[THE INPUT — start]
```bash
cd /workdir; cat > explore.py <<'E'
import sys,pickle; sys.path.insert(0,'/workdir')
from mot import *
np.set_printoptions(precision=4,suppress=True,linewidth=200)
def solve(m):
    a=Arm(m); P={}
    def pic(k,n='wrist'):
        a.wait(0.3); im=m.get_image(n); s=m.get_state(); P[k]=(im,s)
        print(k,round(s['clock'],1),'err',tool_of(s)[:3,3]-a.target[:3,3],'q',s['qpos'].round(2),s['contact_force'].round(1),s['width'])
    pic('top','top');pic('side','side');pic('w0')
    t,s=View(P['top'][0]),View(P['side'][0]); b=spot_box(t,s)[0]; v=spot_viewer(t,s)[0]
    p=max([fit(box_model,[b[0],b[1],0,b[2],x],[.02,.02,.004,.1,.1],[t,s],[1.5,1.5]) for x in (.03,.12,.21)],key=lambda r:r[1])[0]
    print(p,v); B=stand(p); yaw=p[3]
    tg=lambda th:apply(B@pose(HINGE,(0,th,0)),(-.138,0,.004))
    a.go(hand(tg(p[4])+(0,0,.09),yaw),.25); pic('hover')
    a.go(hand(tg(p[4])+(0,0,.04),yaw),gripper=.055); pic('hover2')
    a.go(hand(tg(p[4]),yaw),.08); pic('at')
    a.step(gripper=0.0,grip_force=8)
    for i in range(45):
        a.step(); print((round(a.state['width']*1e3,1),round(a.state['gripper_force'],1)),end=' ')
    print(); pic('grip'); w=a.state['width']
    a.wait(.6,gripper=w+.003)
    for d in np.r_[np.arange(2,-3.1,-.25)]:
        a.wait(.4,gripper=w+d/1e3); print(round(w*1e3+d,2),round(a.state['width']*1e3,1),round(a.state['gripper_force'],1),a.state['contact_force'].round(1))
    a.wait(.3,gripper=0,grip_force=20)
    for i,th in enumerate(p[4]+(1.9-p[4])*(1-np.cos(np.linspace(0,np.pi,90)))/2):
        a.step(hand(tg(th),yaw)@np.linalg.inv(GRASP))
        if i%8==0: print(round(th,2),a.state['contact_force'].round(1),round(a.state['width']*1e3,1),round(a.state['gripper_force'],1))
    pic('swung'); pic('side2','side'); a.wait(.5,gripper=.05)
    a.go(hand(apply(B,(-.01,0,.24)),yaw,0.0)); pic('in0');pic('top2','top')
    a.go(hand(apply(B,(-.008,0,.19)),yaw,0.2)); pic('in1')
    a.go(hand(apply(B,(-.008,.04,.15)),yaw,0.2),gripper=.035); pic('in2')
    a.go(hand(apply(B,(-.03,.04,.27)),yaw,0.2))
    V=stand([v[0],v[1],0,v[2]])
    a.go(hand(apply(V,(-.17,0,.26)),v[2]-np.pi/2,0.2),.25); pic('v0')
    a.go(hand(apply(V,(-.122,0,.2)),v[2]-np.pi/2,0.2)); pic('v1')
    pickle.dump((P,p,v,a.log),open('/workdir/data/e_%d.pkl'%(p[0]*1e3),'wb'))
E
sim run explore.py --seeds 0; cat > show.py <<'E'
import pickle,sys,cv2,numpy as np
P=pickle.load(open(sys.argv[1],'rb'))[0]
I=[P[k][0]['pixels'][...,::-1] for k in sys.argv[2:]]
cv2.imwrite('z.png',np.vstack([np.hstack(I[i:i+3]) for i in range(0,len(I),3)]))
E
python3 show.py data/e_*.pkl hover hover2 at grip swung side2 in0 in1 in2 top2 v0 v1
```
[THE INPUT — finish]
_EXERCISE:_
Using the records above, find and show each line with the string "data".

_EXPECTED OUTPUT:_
    pickle.dump((P,p,v,a.log),open('/workdir/data/e_%d.pkl'%(p[0]*1e3),'wb'))
python3 show.py data/e_*.pkl hover hover2 at grip swung side2 in0 in1 in2 top2 v0 v1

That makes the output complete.